Et pour compléter le festin du culte, il y a le changement climatique. D'une manière ou d'une autre, il faut nous intimider, et si possible, nous éliminer, car nous sommes bien trop nombreux. Cela avait déjà été annoncé dans le premier Grand Rapport du Club de Rome, « Les limites de la croissance » (1972), puis confirmé par « La Première Révolution mondiale » (1991), et dans les rapports apocalyptiques ultérieurs.
Relier les points de l'histoire du culte de la mort, c'est comme suivre une longue chaîne à trois voies. Vous vous souvenez du vieux dicton : « Tous les chemins mènent à Rome » (en référence à l'Empire romain) ?
Dans le monde d’aujourd’hui, dominé par les sectes, on pourrait forger un proverbe différent, presque opposé : « Toutes les routes partent de la City de Londres » (CoL).
Le Congrès des Loch Ness est derrière presque tout.
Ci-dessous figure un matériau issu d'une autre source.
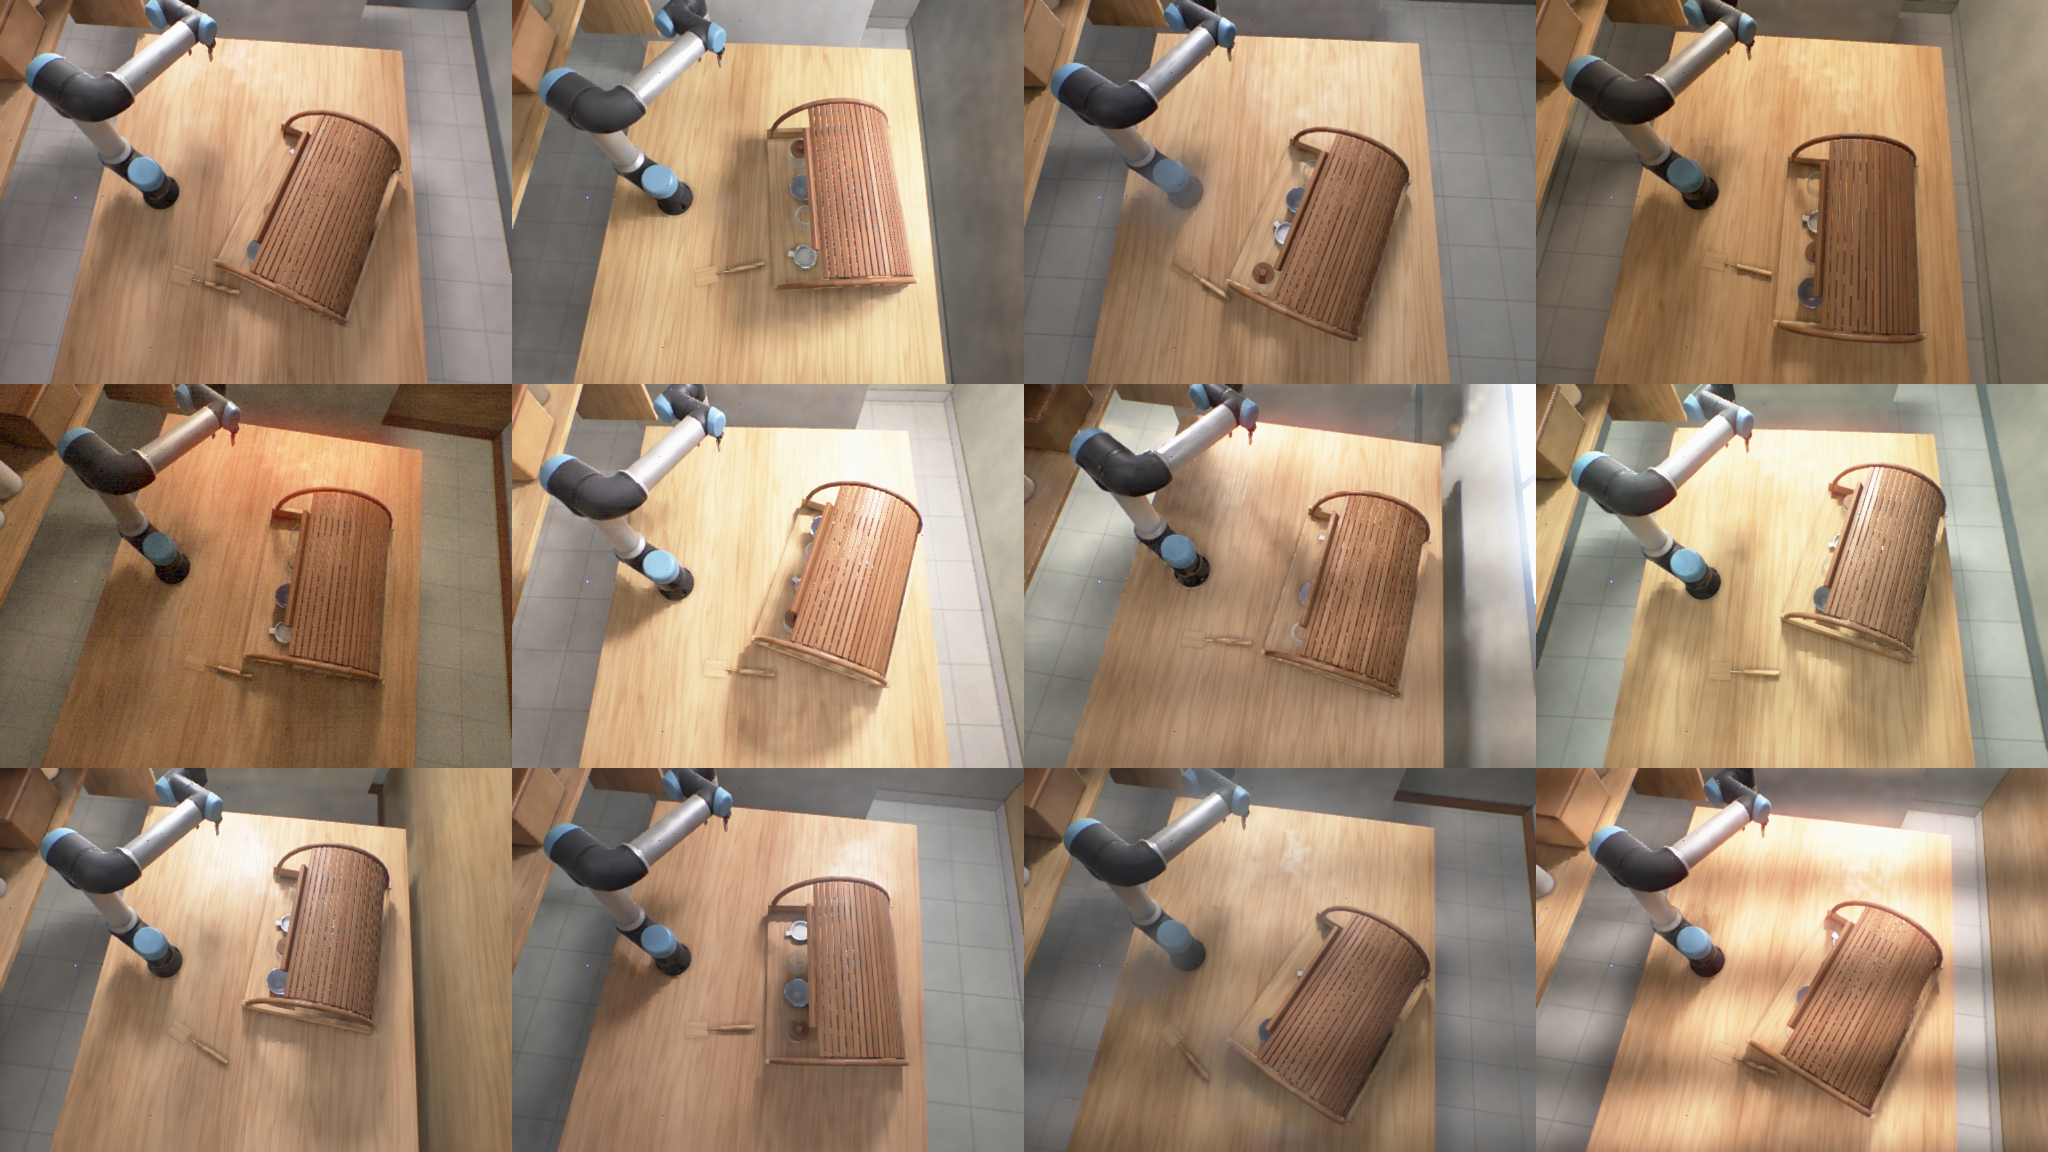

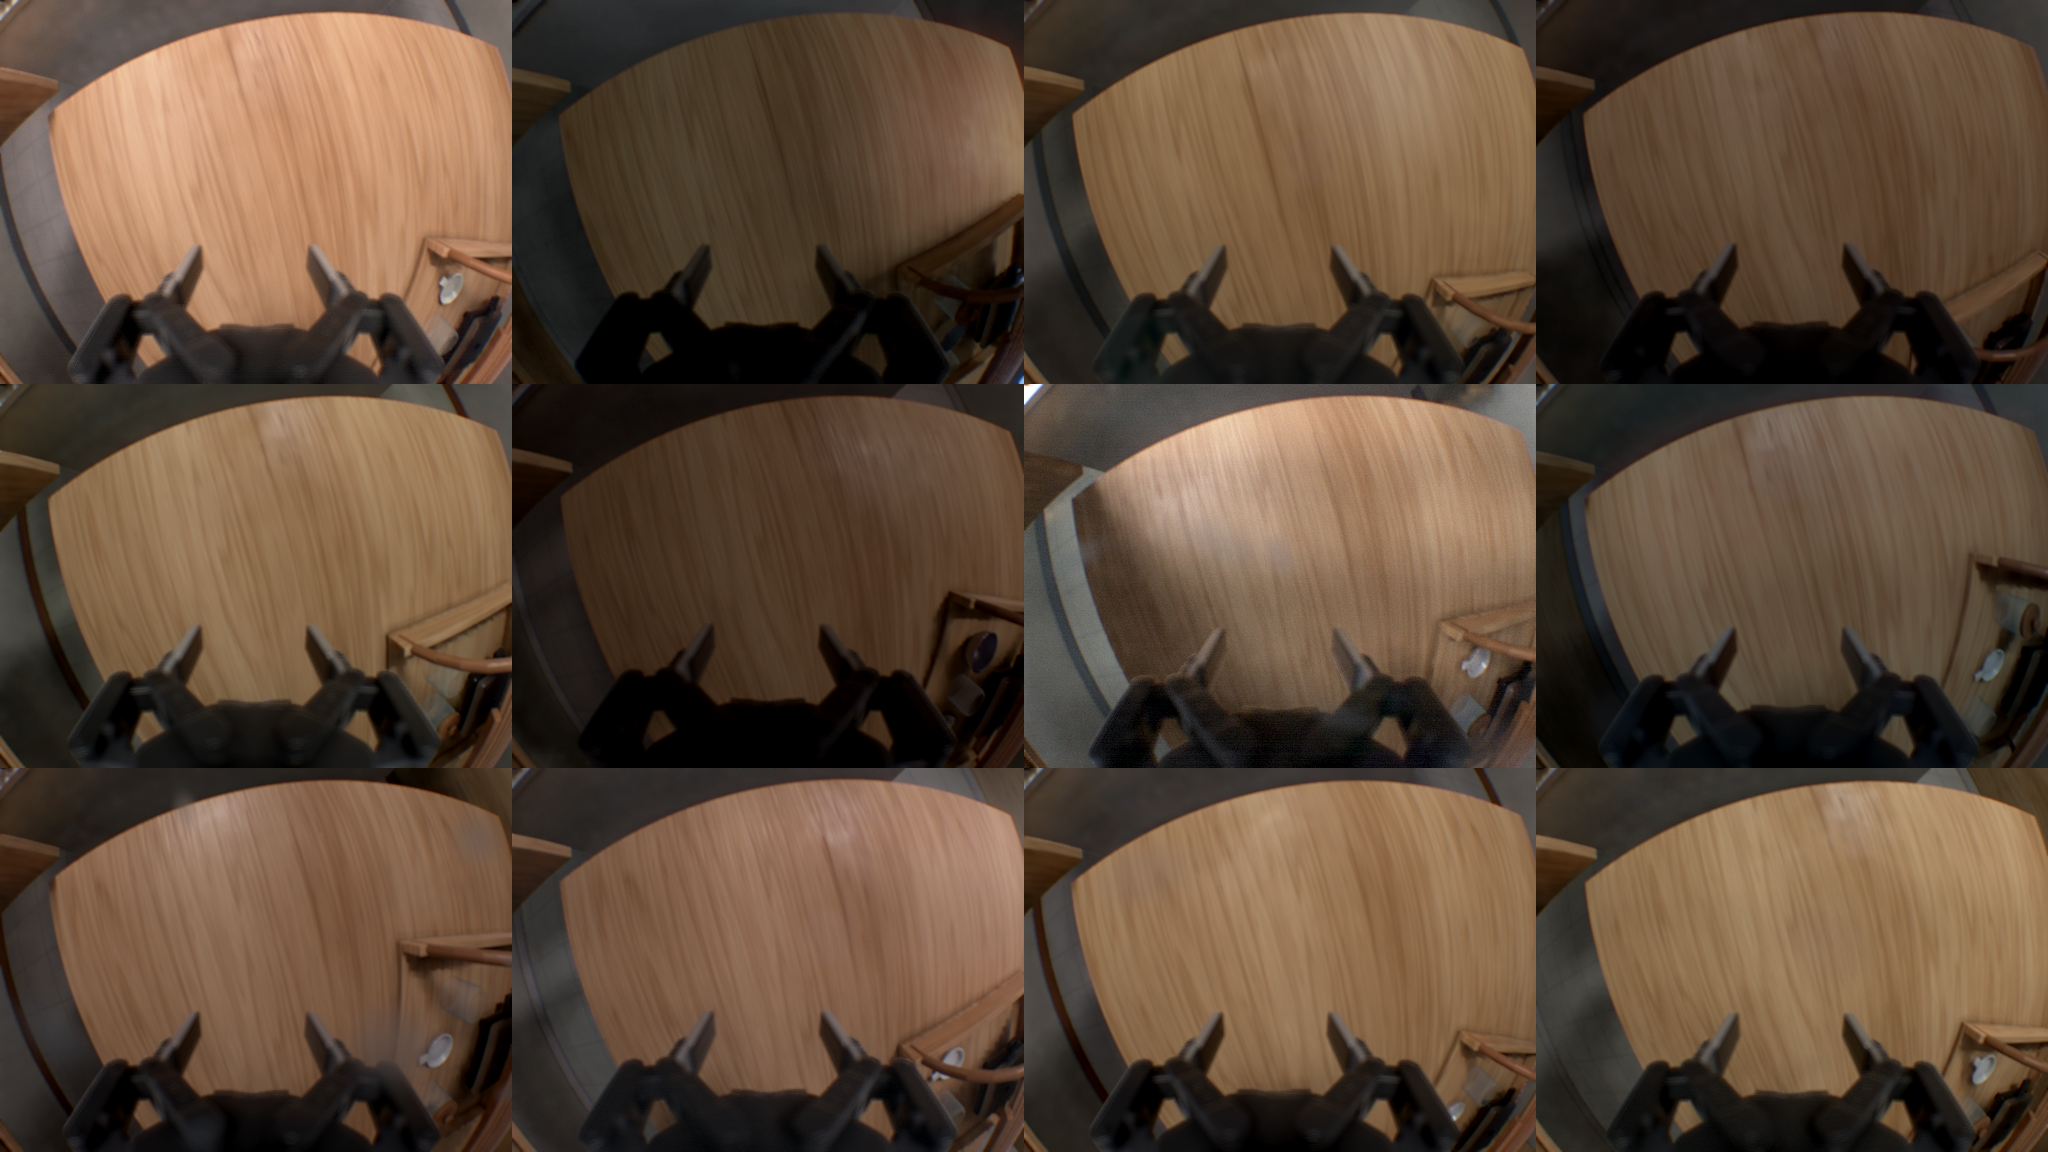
Il a créé le système de la Réserve fédérale, comparable à une pyramide de Ponzi, permettant aux banques américaines, principalement privées, d’« imprimer » (créer) littéralement autant d’argent que les oligarques américains qui dirigent le gouvernement en ont besoin pour superviser et contrôler les systèmes financiers et économiques occidentaux.
Hollywood en fait partie, car son industrie du divertissement alimente des phénomènes hallucinants et abrutissants.
Les points se relient de la City de Londres au Club de Rome, aux chauves-souris de Wuhan, en passant par Fort Detrick dans le Maryland, l'un des laboratoires de guerre biologique les plus dangereux des États-Unis, jusqu'aux injections mortelles, appelées vaccins.
Une autre voie partant de la City de Londres est celle du changement climatique. Elle relie la City à un changement climatique géo-ingénierisé, capable de produire tout chaînon manquant : des plandémies provoquées par la chaleur ou le froid, des séismes , le cas échéant, des guerres pour les ressources, le tout étant contrôlé et surveillé par l’Organisation mondiale de la santé (OMS), autoproclamée et approuvée par l’ONU, visant à s’emparer non seulement du droit individuel à disposer de sa propre vie, mais aussi à dicter aux gouvernements les normes sanitaires mondiales, ce qui pourrait mener à des plandémies, à la vaccination forcée et, potentiellement, à la mort.
Une troisième voie, et peut-être la plus dangereuse, partant de la City de Londres, est celle de la numérisation à outrance : tout numériser, l’argent numérique, le contrôle total grâce à la biométrie, la reconnaissance faciale, la surveillance algorithmique de vos mouvements, la manipulation mentale numérique jusqu’à la soumission totale.
Cet essai, qui établit des liens entre les différents éléments, n'a pas pour but de susciter la peur. Il s'agit d'une tentative d'expliquer le fonctionnement de cette secte. La prise de conscience est un pas important vers la capacité collective, consciente et spirituelle de mettre fin à ce système maléfique.
Peter Koenig est analyste géopolitique, collaborateur régulier de Global Research et ancien économiste à la Banque mondiale et à l'Organisation mondiale de la santé (OMS), où il a travaillé pendant plus de 30 ans à travers le monde. Il est l'auteur d'« Implosion – Un thriller économique sur la guerre, la destruction de l'environnement et la cupidité des entreprises » et co-auteur de l'ouvrage de Cynthia McKinney « Quand la Chine éternue : Du confinement lié au coronavirus à la crise politico-économique mondiale » (Clarity Press – 1er novembre 2020).
Peter est chercheur associé au Centre de recherche sur la mondialisation (CRG). Il est également chercheur principal non résident à l'Institut Chongyang de l'Université Renmin de Pékin.